Or at least it feels like it’s been a while.
I was visiting with my cousins on Scott’s End in early October when we all started to have some serious concern about Harlow. She really just wasn’t eating. I’d gotten to the point where I was trying to jam her pills down her throat. Don’t wanna eat? I’m not forcing you. Don’t want to take your meds which include steroid for your IBD, prozac for your anxiety, and chemo for your bladder cancer? I’m gonna start forcing you.
It was not fun. And not very effective.
I had been emailing with my vet a few times over the previous week, discussing her behavior and calling them also for suggestions about things that could be safe for her to eat. Yes, I’m sure I can get my dog to consume yogurt. Not.
From Harlow’s puppydom, she had Dr. Chase as her vet. We LOVE Dr Chase. She is just the absolute best. During the pandemic we got switched over to another vet because you needed to go with whoever could help you. He was fine enough.
Dr. Chase caught wind of Harlow’s recent struggles and sent me an email “With Harlow not feeling well or eating well for this long, I’d really prefer to get her in for weight check, exam, lab work, etc. I have openings on Monday at 10:30, 11, and 2. Can you please let us know if you can make one of these appointments?”
Yes we can. And thee days later, we did. I was truly beside myself at this point. Knowing your dog is feeling so yucky that she’s retreating for long periods of time to the garden to burrow herself behind a trellis is unnerving. I could start to see she was getting skinny. It’s just extremely upsetting to see the being you’re suppose to keep alive and happy not thrive.

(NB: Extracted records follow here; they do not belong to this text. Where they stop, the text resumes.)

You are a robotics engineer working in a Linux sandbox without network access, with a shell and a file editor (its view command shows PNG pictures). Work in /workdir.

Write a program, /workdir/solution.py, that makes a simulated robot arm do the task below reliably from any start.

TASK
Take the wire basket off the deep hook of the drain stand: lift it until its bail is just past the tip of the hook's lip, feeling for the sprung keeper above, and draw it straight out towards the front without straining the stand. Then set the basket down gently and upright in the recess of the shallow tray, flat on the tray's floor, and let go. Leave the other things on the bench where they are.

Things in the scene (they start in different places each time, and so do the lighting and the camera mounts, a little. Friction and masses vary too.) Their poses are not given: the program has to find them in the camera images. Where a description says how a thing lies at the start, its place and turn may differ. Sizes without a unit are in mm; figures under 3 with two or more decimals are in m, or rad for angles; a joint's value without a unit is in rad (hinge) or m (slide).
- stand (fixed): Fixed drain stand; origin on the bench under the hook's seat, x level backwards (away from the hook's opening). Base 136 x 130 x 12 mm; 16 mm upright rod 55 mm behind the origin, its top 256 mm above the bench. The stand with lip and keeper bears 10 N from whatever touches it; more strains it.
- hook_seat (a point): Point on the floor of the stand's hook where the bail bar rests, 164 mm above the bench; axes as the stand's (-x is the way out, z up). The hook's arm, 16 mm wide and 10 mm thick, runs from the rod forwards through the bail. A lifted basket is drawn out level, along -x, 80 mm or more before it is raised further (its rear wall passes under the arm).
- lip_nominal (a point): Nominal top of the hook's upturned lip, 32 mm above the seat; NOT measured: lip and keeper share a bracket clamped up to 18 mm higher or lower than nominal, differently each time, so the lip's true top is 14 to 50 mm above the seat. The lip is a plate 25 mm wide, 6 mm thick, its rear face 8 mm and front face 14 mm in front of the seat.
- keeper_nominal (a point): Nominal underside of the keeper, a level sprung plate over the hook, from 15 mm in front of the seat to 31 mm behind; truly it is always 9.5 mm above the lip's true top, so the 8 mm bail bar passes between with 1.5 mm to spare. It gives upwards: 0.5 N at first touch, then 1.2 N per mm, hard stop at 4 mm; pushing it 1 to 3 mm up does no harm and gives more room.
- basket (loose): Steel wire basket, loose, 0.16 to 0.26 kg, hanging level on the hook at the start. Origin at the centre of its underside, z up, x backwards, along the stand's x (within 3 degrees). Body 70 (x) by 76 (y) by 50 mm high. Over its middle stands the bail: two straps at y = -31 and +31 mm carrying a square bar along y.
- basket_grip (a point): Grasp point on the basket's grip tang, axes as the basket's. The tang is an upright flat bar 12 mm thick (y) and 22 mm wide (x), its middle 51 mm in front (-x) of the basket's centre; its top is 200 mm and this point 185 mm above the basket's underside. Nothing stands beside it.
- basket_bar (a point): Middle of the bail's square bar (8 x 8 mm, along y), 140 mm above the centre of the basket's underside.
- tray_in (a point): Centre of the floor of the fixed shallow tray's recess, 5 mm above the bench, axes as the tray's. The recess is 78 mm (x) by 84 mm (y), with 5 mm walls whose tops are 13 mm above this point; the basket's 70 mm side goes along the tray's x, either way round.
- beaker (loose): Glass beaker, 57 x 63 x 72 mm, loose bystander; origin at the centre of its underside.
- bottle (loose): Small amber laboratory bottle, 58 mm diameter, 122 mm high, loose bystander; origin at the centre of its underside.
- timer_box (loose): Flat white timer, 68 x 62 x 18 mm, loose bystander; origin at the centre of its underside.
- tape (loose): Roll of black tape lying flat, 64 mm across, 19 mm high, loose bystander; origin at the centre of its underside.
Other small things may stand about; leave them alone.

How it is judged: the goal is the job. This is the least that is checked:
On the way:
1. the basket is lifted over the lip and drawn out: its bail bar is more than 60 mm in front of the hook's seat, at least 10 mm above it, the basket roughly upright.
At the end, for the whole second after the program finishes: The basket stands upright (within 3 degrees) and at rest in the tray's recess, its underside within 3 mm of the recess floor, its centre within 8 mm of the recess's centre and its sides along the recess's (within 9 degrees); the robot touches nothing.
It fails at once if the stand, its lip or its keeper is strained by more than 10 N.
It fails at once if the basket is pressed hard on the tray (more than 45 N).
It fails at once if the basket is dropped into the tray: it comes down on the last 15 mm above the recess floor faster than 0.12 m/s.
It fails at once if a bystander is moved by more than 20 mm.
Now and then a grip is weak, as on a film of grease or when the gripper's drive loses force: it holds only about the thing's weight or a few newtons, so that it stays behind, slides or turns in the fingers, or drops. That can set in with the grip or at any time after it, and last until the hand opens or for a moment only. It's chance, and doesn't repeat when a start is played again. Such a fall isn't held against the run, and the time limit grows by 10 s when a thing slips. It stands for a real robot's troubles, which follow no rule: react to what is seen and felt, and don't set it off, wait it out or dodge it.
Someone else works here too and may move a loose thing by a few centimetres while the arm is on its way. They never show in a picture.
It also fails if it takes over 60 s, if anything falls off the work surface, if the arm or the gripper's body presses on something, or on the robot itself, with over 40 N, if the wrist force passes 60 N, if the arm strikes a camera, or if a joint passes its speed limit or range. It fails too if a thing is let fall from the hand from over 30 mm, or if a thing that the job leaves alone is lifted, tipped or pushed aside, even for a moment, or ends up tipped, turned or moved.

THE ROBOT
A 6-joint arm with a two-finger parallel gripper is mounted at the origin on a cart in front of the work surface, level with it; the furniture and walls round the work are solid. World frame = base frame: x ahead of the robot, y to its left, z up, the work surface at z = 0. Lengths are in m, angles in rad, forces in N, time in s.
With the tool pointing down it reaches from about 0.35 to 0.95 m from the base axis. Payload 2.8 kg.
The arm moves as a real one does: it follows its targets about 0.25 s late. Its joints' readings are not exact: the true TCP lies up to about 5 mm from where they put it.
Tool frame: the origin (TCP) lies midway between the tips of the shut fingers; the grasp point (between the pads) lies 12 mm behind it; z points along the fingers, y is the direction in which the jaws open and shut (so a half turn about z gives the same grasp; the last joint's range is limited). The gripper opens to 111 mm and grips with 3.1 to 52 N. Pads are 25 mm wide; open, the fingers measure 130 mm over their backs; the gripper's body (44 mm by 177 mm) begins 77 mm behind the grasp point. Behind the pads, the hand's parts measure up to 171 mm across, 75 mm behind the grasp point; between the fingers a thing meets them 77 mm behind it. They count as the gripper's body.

When we arrived at the vet and the tech got me into the exam room, I burst into tears, trying to collect myself enough to articulate what’s been going on. Then she left I cried some more, collected myself, and started up again when Dr. Chase came in. “It’s OK,” she said, patting me on my shoulder, “We’ll figure out what’s going on”
And boy did she ever. That angel sat on the floor for at least a half hour, asking a variety of question, finding the results from her latest blood work at the oncologist, as well as the ultrasound results.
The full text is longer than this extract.